Silver-Palladium Surfaces Inhibit Biofilm Formation

Wen-Chi Chiang,¹ Casper Schroll,¹ Lisbeth Rischel Hilbert,¹ Per Møller,¹ and Tim Tolker-Nielsen^2*

Department of Mechanical Engineering, Technical University of Denmark, DK-2800 Kongens Lyngby, Denmark,¹ Department of International Health, Immunology and Microbiology, Faculty of Health Sciences, University of Copenhagen, DK-2200 Copenhagen N, Denmark²

Received 3 October 2008/ Accepted 7 January 2009

Top ABSTRACT INTRODUCTION MATERIALS AND METHODS RESULTS AND DISCUSSION REFERENCES

 
Undesired biofilm formation is a major concern in many areas.
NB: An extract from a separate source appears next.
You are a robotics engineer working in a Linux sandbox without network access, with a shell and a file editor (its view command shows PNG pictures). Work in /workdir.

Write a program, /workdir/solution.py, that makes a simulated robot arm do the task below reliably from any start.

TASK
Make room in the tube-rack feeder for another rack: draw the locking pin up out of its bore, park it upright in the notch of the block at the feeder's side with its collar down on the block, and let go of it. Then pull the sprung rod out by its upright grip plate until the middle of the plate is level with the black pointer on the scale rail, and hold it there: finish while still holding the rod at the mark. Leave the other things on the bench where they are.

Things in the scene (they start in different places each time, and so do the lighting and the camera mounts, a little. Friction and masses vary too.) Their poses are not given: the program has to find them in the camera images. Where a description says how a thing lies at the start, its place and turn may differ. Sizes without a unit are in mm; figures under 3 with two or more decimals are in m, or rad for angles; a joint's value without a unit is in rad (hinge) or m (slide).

In the present study, we investigated biofilm-inhibiting properties of a silver-palladium surface that kills bacteria by generating microelectric fields and electrochemical redox processes. For evaluation of the biofilm inhibition efficacy and study of the biofilm inhibition mechanism, the silver-sensitive Escherichia coli J53 and the silver-resistant E. coli J53[pMG101] strains were used as model organisms, and batch and flow chamber setups were used as model systems. In the case of the silver-sensitive strain, the silver-palladium surfaces killed the bacteria and prevented biofilm formation under conditions of low or high bacterial load. In the case of the silver-resistant strain, the silver-palladium surfaces killed surface-associated bacteria and prevented biofilm formation under conditions of low bacterial load, whereas under conditions of high bacterial load, biofilm formation occurred upon a layer of surface-associated dead bacteria.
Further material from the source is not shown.